新時代を担う日中友好の架け橋に

「日中植林・植樹国際連帯事業」2019年日中緑化協力林業青年代表団

 2019年7月28日から8月3日までの7日間、2019年日中緑化協力林業青年代表団(団長:劉昕 中国国家林業・草原局 対外協力プロジェクトセンター 副主任)が来日した。本団は中国国家林業・草原局及び関係機関に所属する青年で構成された計30名で、外務省が推進する「日中植林・植樹国際連帯事業」の一環として招聘した。
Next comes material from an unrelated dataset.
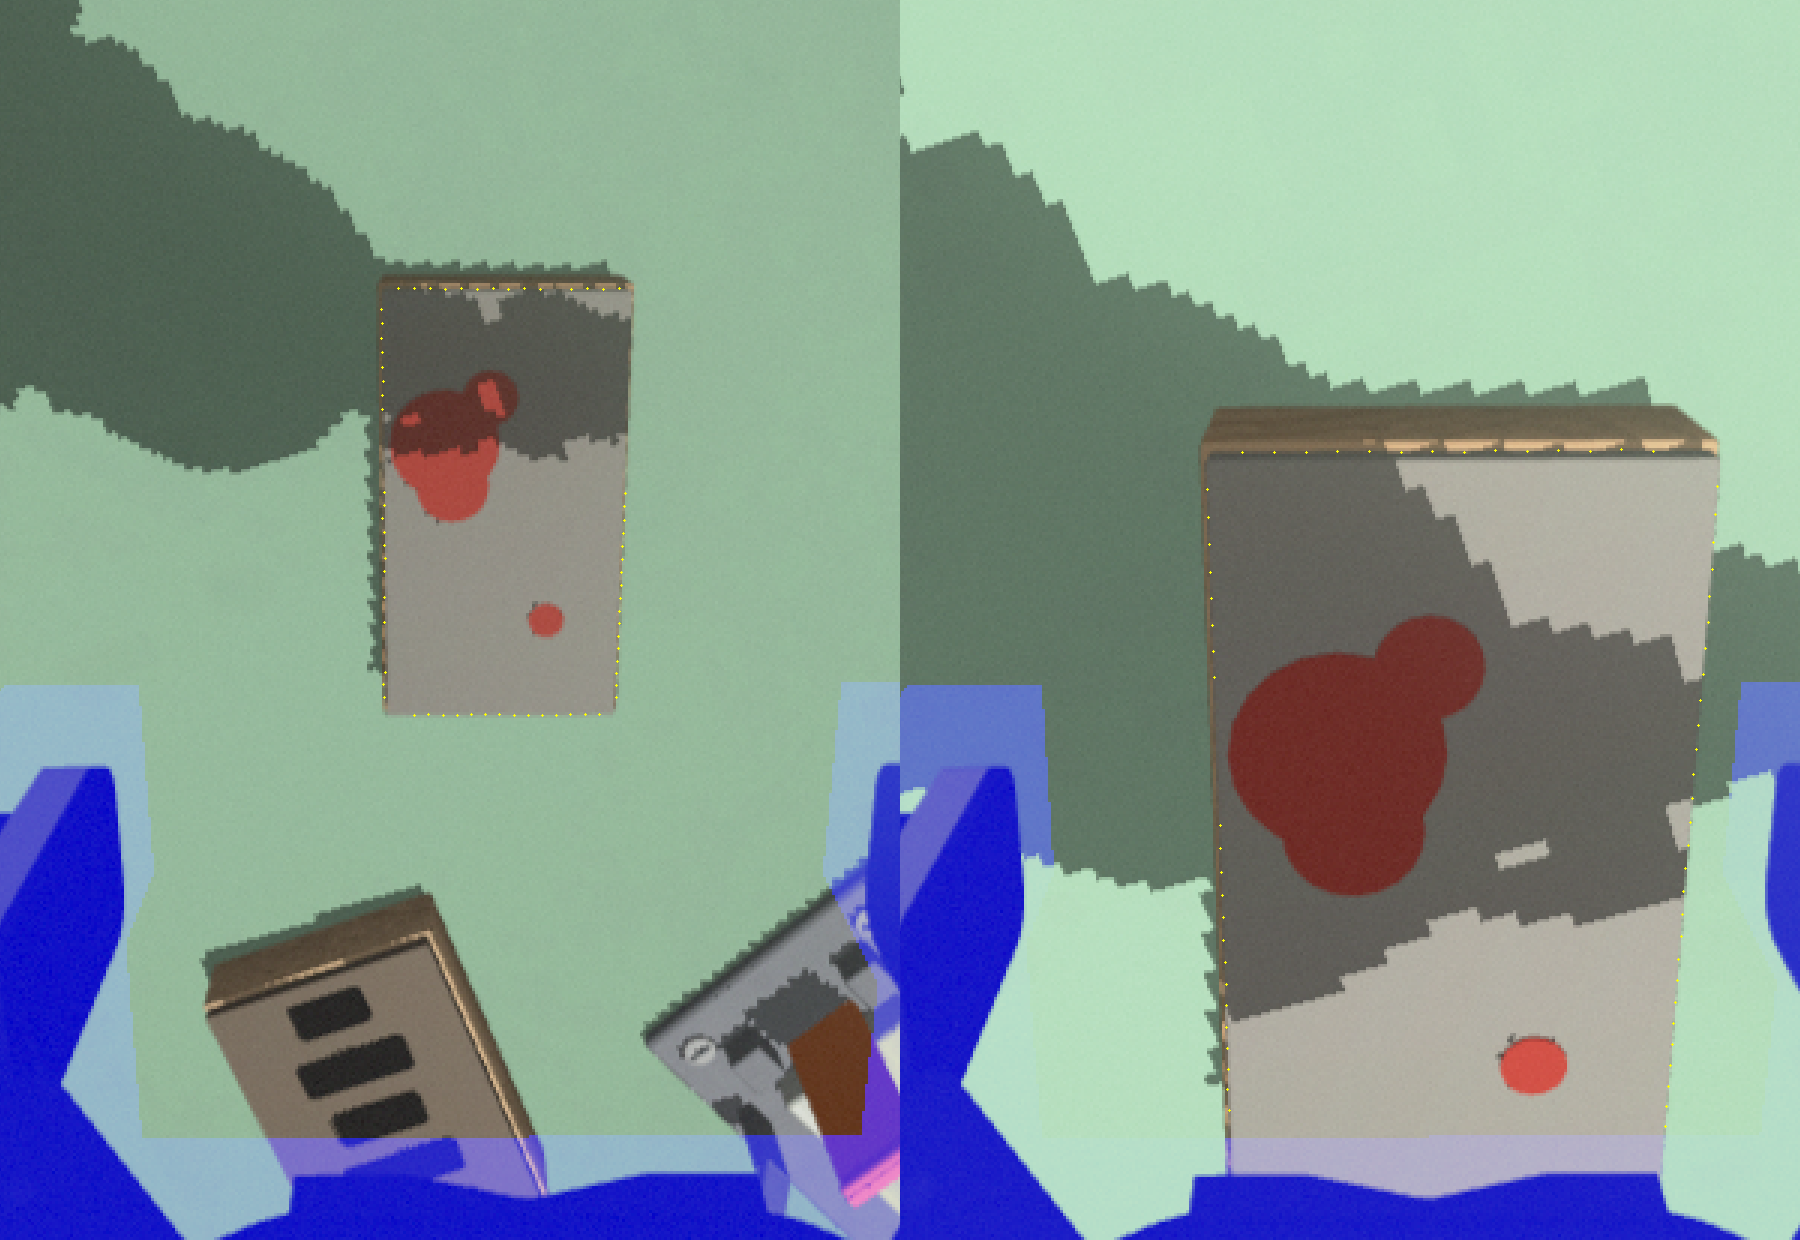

 代表団は、東京と北海道を訪問し、林野庁や緑化関係団体、企業によるブリーフ、国有林や国立公園の視察を通じて、森林・林業・緑化分野に関する理解を深めたほか、北海道えりも町で植樹活動を行った。また、日本の文化や歴史、自然を体感できる施設を視察し、包括的な対日理解を深めた。

 

日本の森林・林業政策や緑化活動・環境保全について学ぶ

 代表団は東京で、塚田直子林野庁森林整備部計画課海外林業協力室長を表敬した後、日本の森林・林業・木材産業の現状と課題についてブリーフを受け、日本の林業政策全般、森林保全政策や防災対策について理解を深めた。また、日中緑化交流基金を訪問し、同基金の概要と約20年間の中国での緑化活動及び成果について説明を受けた他、東京ミッドタウンを訪問し、都会の植樹・緑化・環境の観点から同施設を視察した。

 

北海道の森林管理や緑化・自然再生の取組みについて理解を深め、植樹を実施

 北海道では、釧路市、帯広市、えりも町、札幌市を訪問した。釧路市では、釧路市湿原展望台を見学し、温根内ビジターセンターで環境省自然保護官から釧路湿原国立公園と自然再生の取組についてブリーフを受けた後、木道を見学した。帯広市では、帯広の森の育成管理・利活用の拠点である帯広の森・はぐくーむを訪問し、帯広の森の概要と市民参加の森づくりについてブリーフを受けた後、植樹地の概要、植栽した樹種、森の課題などについて説明を受けながら、森を散策した。えりも町では、日高南部森林管理署管内の林業総合センターを訪問し、えりも町の緑化事業について概要説明を受けた。また、根にダメージを与えず簡単に木を植えるため考案された育苗ポット「カミネッコン」を作成し、その中に苗木と肥料入りの土を入れ、ミズナラ、シラカバ、ハンノキ各15本、計45本を植樹した。札幌市では、北海道森林管理局を訪問し、新島俊哉北海道森林管理局長を表敬した後、北海道の国有林と北海道森林管理局の平成31年度重点取組事項についてブリーフを受けた。質疑応答では、国有林の管理方法や森林の価値、直面する課題等について活発な意見交換を行った。

 

 団員からは「日本では森林価値への認識が深く、森林は国民生活に様々な恩恵をもたらす『グリーン社会資本』ととらえられ、具体的な経済価値が試算されているのに驚いた」「公園建設において緻密さや細部へのこだわりが至るところで見られた。このような細かい積み重ねが、公園建設全体の成功につながっていると思う」「住みやすさや住民の移動しやすさに配慮するなど人間に優しい都市緑化設計がなされており、屋上やベランダを利用して立体的に緑化設計されていたのが参考になった」「日本では国の自然環境改善に対して市民が主役意識を持っており、参加意欲も高いと感じた」などの感想が聞かれた。